Of course there is, in this case, a clash of rights. If the legislator has given the right for people to marry with others of the same sex, and on the other hand the civil servant who is to carry out the ceremony has another opinion, we do see that there is a clash of rights. We do need to reflect on this, we do need to see how we can reach out to each person so that no one feels that they are not respected. Everyone is worthy of respect. But those individual wishes, which lead to a situation where a single person could have an insemination, where a couple could have a surrogate mother to give birth to a child, these situations do not fully respect the needs of every person. We cannot act from an individualistic perspective; we need to search for the common good.

But you put your finger on one of the main challenges we have ahead, and this also relates to the concept of non-discrimination, which is creating quite some difficulties.

We see many of the people on the other side comparing opposition to gay rights to racism. Is this a solid argument?
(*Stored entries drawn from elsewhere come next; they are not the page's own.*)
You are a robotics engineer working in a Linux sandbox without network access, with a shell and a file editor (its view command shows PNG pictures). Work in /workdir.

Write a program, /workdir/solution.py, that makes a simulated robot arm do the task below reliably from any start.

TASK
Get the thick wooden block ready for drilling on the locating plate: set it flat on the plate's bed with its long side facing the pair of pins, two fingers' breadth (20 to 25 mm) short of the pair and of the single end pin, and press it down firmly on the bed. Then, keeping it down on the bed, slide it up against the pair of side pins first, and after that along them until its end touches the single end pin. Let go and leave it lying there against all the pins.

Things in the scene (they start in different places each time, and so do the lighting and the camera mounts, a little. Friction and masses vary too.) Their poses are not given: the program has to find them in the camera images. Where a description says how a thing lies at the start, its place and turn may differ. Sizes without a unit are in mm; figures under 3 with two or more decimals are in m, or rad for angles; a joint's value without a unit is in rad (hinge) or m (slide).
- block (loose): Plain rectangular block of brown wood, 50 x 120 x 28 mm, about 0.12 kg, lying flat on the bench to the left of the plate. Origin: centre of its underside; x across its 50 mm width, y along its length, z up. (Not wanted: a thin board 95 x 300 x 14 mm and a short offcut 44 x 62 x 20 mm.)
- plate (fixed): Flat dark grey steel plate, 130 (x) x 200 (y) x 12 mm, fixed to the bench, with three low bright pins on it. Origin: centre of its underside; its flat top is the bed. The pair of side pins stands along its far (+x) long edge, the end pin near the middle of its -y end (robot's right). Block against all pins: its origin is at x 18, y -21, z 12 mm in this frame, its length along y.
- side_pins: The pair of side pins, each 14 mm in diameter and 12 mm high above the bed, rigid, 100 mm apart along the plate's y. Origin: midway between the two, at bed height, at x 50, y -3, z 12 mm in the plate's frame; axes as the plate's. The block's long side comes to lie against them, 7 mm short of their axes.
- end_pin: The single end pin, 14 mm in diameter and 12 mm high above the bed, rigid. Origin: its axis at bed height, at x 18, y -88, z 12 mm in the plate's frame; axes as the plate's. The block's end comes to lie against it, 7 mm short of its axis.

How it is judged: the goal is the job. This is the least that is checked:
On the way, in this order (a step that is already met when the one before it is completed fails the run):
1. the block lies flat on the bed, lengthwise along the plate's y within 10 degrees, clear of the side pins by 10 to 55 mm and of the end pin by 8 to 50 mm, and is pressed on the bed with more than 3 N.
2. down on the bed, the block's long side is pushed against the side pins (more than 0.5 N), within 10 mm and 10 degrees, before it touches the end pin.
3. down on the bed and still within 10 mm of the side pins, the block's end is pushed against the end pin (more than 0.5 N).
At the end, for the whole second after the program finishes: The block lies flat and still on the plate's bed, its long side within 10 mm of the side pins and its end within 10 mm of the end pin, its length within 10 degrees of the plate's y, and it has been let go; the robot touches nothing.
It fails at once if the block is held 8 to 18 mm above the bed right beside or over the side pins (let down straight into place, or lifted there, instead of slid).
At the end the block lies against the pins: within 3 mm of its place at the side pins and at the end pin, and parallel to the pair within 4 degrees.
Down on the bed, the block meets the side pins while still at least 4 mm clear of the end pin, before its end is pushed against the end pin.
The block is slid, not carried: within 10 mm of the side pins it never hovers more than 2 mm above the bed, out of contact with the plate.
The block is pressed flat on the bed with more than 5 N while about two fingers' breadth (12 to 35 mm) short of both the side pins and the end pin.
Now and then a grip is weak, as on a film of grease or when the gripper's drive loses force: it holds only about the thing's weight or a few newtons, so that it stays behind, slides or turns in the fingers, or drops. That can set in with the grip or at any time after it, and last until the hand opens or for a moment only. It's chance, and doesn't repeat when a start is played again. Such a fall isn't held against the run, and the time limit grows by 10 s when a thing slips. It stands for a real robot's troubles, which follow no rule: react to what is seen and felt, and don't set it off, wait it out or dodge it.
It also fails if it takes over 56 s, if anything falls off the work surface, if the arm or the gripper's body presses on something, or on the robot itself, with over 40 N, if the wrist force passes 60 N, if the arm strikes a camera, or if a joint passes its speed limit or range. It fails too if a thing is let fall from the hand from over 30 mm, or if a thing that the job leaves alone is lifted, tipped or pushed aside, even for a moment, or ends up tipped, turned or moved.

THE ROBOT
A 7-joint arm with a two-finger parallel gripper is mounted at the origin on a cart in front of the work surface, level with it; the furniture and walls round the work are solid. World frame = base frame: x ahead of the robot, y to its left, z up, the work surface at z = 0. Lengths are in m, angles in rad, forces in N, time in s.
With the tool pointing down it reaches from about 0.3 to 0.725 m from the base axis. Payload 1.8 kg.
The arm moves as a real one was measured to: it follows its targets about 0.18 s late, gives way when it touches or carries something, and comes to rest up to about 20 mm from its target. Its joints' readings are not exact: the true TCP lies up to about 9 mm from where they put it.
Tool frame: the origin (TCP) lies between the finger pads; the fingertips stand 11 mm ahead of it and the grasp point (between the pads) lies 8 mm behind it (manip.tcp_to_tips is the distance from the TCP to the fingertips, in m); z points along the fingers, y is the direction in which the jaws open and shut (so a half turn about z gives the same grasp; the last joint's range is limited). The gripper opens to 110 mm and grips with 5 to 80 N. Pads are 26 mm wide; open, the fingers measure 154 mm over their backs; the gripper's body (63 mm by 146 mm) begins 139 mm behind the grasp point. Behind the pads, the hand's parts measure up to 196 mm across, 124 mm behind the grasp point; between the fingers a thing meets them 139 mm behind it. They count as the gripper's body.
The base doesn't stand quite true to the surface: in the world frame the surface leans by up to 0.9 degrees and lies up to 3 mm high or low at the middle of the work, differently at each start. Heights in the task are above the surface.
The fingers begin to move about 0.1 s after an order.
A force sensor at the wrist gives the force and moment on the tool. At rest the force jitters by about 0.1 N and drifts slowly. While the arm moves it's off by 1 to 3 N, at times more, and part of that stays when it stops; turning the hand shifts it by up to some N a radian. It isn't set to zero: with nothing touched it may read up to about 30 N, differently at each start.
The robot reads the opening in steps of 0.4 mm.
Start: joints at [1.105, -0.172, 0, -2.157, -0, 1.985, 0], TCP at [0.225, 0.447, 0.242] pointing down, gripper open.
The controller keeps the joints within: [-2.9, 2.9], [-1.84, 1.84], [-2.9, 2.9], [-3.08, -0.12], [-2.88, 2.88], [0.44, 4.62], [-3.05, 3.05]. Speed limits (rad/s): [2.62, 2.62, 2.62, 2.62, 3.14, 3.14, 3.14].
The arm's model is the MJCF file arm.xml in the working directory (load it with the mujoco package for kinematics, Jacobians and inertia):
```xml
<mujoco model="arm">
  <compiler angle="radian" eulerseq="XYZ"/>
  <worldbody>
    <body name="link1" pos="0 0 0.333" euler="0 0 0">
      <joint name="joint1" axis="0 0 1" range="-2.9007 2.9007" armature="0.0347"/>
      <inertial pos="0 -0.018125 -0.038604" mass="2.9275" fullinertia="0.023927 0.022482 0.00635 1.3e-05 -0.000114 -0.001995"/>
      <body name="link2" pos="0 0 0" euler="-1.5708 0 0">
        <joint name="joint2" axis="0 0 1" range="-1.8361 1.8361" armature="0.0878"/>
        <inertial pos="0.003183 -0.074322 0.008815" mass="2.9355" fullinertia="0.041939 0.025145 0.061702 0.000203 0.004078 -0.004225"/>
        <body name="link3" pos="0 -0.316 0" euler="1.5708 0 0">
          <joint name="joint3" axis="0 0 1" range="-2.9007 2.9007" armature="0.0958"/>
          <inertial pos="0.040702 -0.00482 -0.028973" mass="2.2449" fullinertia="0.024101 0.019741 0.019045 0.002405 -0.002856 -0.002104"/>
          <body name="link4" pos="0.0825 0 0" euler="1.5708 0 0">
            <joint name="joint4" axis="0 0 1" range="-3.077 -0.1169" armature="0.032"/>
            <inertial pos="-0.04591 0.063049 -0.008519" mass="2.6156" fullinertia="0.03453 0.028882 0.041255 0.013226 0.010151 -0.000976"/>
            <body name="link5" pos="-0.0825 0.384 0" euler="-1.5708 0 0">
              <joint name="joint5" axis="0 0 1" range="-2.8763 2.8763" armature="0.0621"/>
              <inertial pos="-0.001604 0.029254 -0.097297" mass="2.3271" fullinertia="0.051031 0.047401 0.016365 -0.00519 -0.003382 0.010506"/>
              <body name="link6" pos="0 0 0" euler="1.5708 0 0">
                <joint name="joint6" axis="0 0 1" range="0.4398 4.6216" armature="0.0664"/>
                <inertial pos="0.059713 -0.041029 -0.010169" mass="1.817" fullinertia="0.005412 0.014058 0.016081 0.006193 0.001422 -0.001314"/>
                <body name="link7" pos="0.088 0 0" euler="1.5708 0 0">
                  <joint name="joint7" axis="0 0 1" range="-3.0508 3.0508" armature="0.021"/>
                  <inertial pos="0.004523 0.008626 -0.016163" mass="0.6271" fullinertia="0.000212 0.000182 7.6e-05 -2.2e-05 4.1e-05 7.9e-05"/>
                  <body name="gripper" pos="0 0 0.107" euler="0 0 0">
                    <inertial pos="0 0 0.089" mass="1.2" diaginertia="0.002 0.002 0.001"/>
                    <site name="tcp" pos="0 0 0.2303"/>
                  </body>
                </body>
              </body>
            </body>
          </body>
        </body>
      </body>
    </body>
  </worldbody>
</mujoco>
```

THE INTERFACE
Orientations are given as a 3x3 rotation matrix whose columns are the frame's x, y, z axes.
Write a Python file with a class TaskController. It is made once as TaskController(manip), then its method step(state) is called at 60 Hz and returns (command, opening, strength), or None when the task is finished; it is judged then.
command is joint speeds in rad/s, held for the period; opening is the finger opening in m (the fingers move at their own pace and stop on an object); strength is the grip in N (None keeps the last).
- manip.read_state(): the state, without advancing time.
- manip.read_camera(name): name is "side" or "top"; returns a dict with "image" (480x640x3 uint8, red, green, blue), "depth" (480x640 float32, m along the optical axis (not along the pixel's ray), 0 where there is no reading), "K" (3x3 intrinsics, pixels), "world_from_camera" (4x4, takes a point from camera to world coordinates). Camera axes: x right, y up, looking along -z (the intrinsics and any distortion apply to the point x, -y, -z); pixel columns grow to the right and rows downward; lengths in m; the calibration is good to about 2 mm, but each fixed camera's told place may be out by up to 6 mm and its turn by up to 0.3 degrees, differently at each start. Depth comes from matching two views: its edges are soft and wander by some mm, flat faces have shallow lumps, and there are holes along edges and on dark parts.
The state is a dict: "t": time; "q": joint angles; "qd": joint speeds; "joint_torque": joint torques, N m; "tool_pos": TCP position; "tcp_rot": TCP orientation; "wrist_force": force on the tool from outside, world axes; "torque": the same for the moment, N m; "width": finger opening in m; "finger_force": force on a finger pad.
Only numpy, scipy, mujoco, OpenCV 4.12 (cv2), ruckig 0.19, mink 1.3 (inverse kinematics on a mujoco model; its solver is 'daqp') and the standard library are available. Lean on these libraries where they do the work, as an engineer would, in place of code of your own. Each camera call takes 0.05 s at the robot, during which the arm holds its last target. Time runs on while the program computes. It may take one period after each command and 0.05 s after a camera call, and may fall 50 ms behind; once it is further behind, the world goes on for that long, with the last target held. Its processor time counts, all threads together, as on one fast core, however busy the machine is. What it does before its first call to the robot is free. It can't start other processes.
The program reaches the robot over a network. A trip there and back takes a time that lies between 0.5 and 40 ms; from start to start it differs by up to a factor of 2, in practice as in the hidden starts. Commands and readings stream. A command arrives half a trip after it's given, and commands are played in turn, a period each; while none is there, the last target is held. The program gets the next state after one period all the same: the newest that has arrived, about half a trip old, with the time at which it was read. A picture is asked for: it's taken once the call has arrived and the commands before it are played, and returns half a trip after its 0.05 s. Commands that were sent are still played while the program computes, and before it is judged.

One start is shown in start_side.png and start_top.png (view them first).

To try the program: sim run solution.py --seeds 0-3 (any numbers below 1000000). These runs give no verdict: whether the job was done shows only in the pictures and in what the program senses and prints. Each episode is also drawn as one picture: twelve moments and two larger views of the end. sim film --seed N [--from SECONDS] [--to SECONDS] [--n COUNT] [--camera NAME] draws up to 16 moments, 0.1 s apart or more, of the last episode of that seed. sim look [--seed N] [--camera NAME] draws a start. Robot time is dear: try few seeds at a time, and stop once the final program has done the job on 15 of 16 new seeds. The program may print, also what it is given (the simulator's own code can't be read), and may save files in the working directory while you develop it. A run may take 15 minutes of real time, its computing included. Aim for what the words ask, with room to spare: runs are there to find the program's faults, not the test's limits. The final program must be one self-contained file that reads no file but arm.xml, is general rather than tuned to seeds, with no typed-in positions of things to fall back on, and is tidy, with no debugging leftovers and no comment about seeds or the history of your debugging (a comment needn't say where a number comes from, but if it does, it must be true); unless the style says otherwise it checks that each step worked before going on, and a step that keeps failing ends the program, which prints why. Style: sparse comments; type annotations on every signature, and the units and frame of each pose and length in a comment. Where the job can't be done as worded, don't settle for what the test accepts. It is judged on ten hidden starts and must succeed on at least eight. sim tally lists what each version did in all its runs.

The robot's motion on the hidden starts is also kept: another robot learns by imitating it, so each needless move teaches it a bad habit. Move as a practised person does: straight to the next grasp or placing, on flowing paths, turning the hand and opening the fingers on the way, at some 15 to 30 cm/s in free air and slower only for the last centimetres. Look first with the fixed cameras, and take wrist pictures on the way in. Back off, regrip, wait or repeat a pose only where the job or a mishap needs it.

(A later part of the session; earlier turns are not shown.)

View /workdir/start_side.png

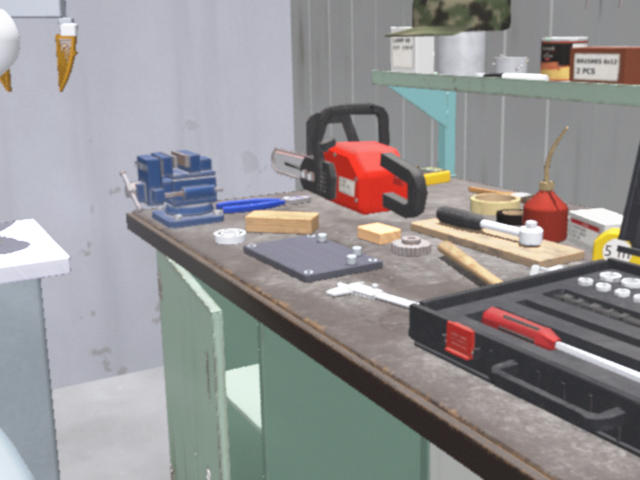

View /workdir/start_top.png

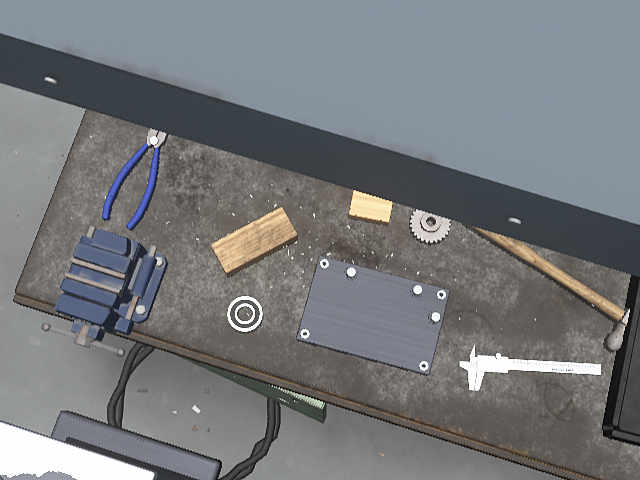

I don't think it is. What we need is to understand what marriage is really about. Until now the law has never been based on feelings and emotions. The law that has instituted marriage is there to protect the spouses and the children. Marriage is an institution. Of course there is love, there are emotions, but the state and society, when they create rules, they are there to protect and institution intended to protect the spouses and the children. This is what marriage is about, it is not about the romantic ceremony, the church, or whatever.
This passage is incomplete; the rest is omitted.